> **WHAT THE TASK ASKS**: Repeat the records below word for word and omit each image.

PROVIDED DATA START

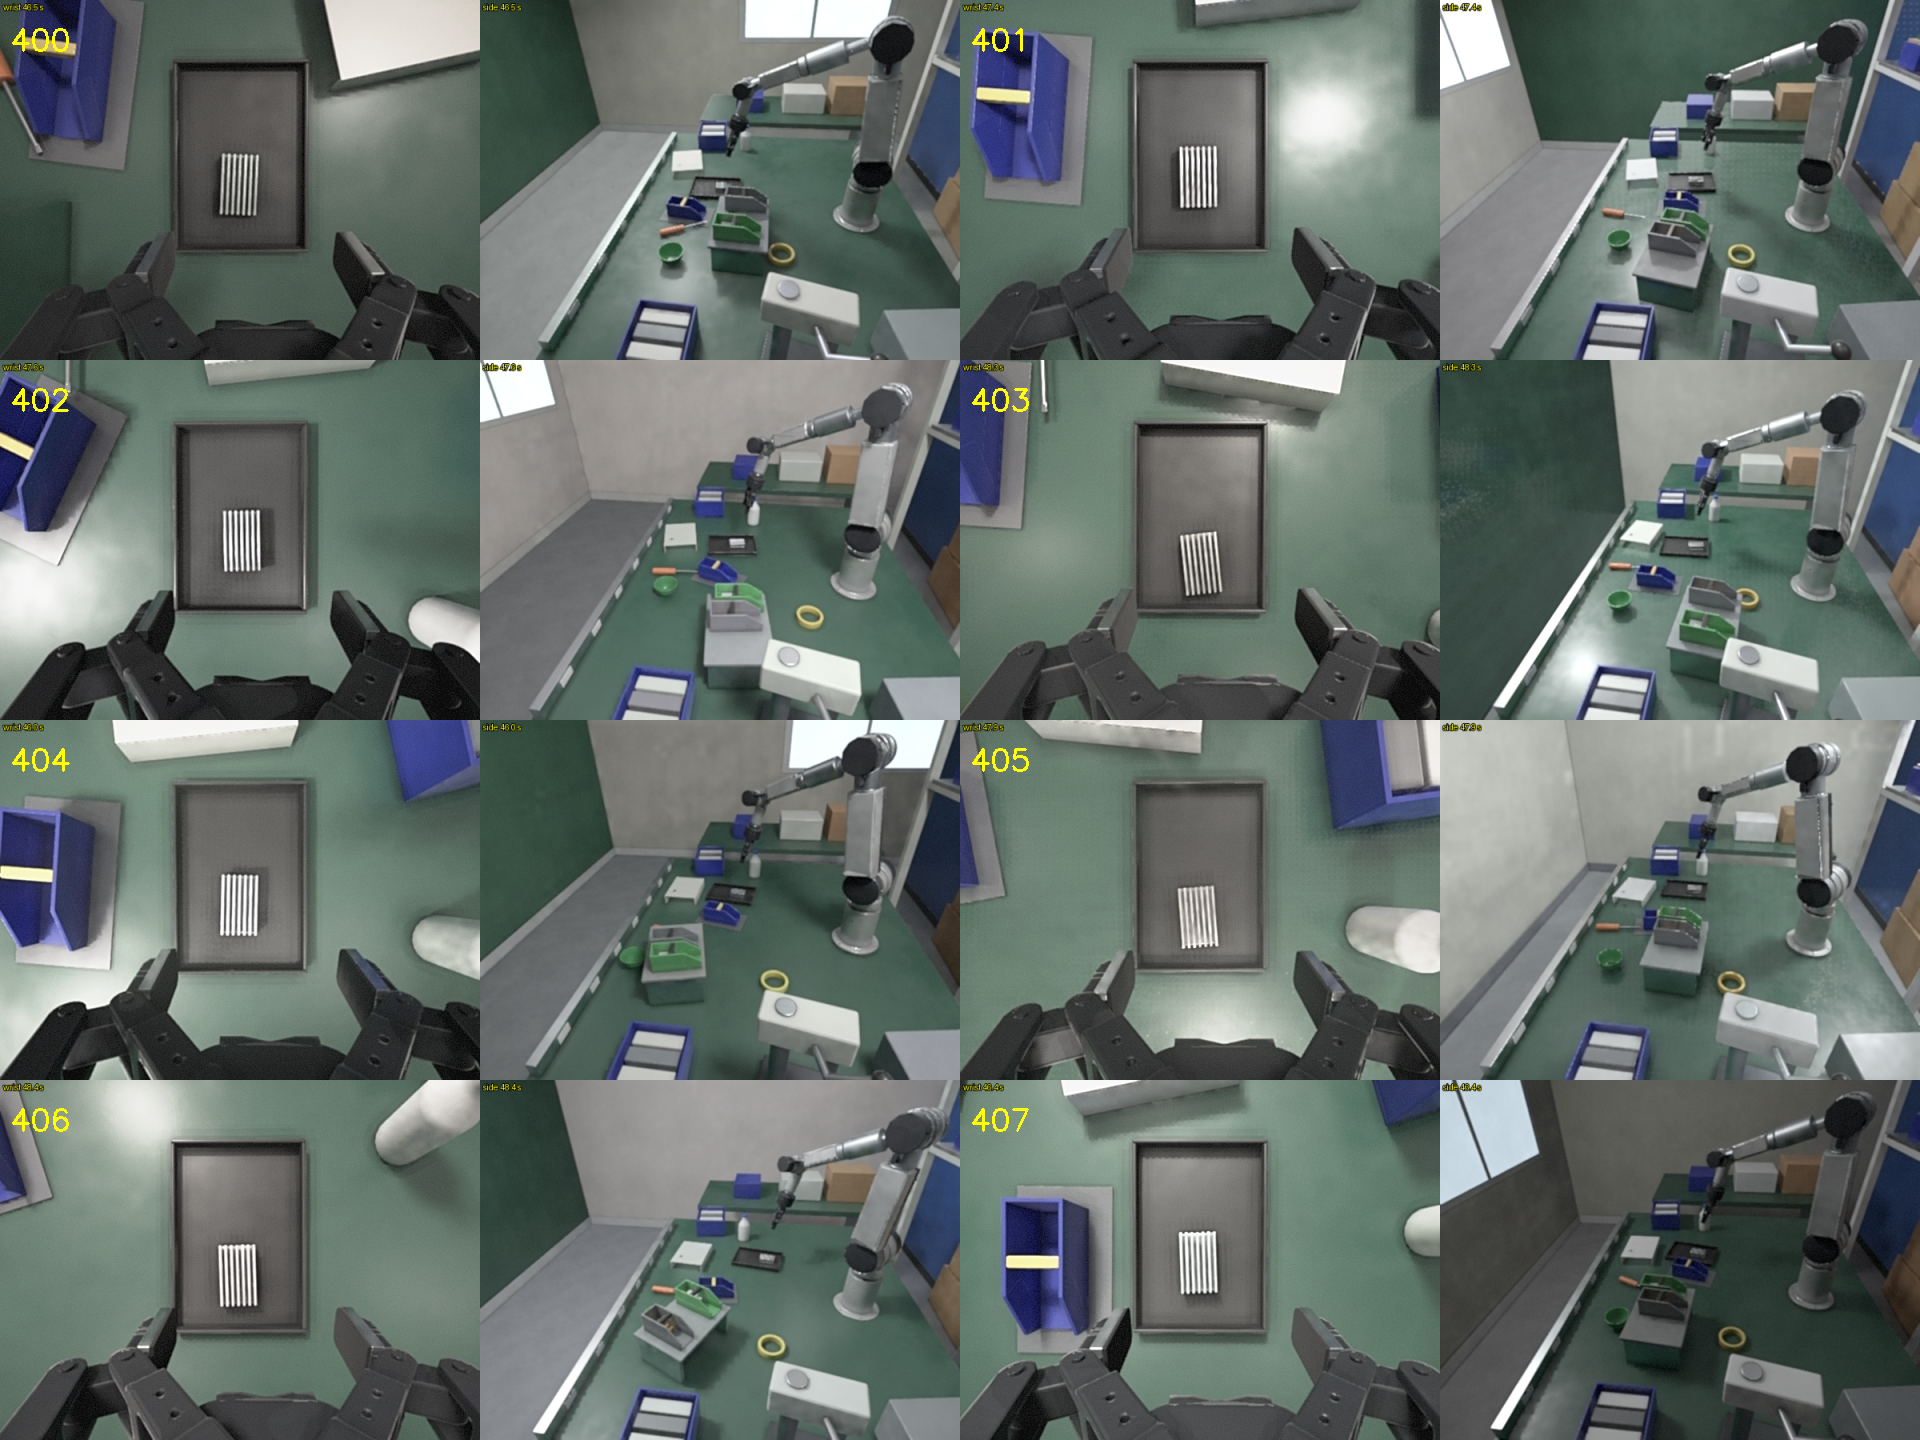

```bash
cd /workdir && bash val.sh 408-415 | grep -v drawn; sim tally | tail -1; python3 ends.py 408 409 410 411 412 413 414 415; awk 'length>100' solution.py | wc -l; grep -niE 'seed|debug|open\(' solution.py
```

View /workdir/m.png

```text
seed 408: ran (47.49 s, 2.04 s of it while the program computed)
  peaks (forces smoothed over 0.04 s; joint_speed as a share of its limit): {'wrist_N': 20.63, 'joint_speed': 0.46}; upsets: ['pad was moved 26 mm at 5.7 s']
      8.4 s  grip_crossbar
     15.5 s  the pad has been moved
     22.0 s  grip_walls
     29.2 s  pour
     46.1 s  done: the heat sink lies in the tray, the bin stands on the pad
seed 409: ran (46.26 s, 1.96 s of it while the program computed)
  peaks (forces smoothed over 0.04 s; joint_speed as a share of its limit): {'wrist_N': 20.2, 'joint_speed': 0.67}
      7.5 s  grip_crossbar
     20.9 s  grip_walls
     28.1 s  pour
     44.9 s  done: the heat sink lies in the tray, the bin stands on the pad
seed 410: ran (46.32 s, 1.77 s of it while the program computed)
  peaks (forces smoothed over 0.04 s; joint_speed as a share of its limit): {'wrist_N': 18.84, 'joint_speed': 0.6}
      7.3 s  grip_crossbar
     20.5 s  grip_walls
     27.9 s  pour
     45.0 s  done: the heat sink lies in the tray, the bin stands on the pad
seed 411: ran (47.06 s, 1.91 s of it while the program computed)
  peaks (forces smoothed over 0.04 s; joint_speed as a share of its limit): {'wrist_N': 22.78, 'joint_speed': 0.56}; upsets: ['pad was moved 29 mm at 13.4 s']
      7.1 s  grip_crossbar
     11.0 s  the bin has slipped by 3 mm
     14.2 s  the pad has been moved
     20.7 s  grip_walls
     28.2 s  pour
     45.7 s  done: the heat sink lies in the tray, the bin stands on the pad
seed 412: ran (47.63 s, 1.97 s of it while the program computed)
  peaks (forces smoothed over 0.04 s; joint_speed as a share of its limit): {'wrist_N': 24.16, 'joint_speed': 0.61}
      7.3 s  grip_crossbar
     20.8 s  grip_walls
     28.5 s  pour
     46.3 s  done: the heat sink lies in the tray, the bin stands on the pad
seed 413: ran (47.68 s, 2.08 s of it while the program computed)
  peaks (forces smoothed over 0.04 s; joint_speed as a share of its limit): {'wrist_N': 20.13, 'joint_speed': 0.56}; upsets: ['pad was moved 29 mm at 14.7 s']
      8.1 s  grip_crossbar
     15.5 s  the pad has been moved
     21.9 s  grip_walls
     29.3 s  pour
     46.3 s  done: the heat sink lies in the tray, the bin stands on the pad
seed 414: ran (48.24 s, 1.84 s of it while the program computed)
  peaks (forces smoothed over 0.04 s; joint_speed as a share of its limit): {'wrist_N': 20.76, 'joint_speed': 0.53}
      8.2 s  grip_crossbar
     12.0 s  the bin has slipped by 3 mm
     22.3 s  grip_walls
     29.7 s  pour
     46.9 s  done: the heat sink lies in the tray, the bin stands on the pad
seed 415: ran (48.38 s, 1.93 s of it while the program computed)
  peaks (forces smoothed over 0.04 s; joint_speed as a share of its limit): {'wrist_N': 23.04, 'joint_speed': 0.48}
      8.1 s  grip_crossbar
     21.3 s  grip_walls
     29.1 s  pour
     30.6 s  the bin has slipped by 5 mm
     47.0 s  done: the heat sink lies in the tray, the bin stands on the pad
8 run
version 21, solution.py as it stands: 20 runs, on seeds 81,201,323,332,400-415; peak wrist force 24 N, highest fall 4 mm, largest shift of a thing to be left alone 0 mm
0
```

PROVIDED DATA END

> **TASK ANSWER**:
```bash
cd /workdir && bash val.sh 408-415 | grep -v drawn; sim tally | tail -1; python3 ends.py 408 409 410 411 412 413 414 415; awk 'length>100' solution.py | wc -l; grep -niE 'seed|debug|open\(' solution.py
```

View /workdir/m.png

```text
seed 408: ran (47.49 s, 2.04 s of it while the program computed)
  peaks (forces smoothed over 0.04 s; joint_speed as a share of its limit): {'wrist_N': 20.63, 'joint_speed': 0.46}; upsets: ['pad was moved 26 mm at 5.7 s']
      8.4 s  grip_crossbar
     15.5 s  the pad has been moved
     22.0 s  grip_walls
     29.2 s  pour
     46.1 s  done: the heat sink lies in the tray, the bin stands on the pad
seed 409: ran (46.26 s, 1.96 s of it while the program computed)
  peaks (forces smoothed over 0.04 s; joint_speed as a share of its limit): {'wrist_N': 20.2, 'joint_speed': 0.67}
      7.5 s  grip_crossbar
     20.9 s  grip_walls
     28.1 s  pour
     44.9 s  done: the heat sink lies in the tray, the bin stands on the pad
seed 410: ran (46.32 s, 1.77 s of it while the program computed)
  peaks (forces smoothed over 0.04 s; joint_speed as a share of its limit): {'wrist_N': 18.84, 'joint_speed': 0.6}
      7.3 s  grip_crossbar
     20.5 s  grip_walls
     27.9 s  pour
     45.0 s  done: the heat sink lies in the tray, the bin stands on the pad
seed 411: ran (47.06 s, 1.91 s of it while the program computed)
  peaks (forces smoothed over 0.04 s; joint_speed as a share of its limit): {'wrist_N': 22.78, 'joint_speed': 0.56}; upsets: ['pad was moved 29 mm at 13.4 s']
      7.1 s  grip_crossbar
     11.0 s  the bin has slipped by 3 mm
     14.2 s  the pad has been moved
     20.7 s  grip_walls
     28.2 s  pour
     45.7 s  done: the heat sink lies in the tray, the bin stands on the pad
seed 412: ran (47.63 s, 1.97 s of it while the program computed)
  peaks (forces smoothed over 0.04 s; joint_speed as a share of its limit): {'wrist_N': 24.16, 'joint_speed': 0.61}
      7.3 s  grip_crossbar
     20.8 s  grip_walls
     28.5 s  pour
     46.3 s  done: the heat sink lies in the tray, the bin stands on the pad
seed 413: ran (47.68 s, 2.08 s of it while the program computed)
  peaks (forces smoothed over 0.04 s; joint_speed as a share of its limit): {'wrist_N': 20.13, 'joint_speed': 0.56}; upsets: ['pad was moved 29 mm at 14.7 s']
      8.1 s  grip_crossbar
     15.5 s  the pad has been moved
     21.9 s  grip_walls
     29.3 s  pour
     46.3 s  done: the heat sink lies in the tray, the bin stands on the pad
seed 414: ran (48.24 s, 1.84 s of it while the program computed)
  peaks (forces smoothed over 0.04 s; joint_speed as a share of its limit): {'wrist_N': 20.76, 'joint_speed': 0.53}
      8.2 s  grip_crossbar
     12.0 s  the bin has slipped by 3 mm
     22.3 s  grip_walls
     29.7 s  pour
     46.9 s  done: the heat sink lies in the tray, the bin stands on the pad
seed 415: ran (48.38 s, 1.93 s of it while the program computed)
  peaks (forces smoothed over 0.04 s; joint_speed as a share of its limit): {'wrist_N': 23.04, 'joint_speed': 0.48}
      8.1 s  grip_crossbar
     21.3 s  grip_walls
     29.1 s  pour
     30.6 s  the bin has slipped by 5 mm
     47.0 s  done: the heat sink lies in the tray, the bin stands on the pad
8 run
version 21, solution.py as it stands: 20 runs, on seeds 81,201,323,332,400-415; peak wrist force 24 N, highest fall 4 mm, largest shift of a thing to be left alone 0 mm
0
```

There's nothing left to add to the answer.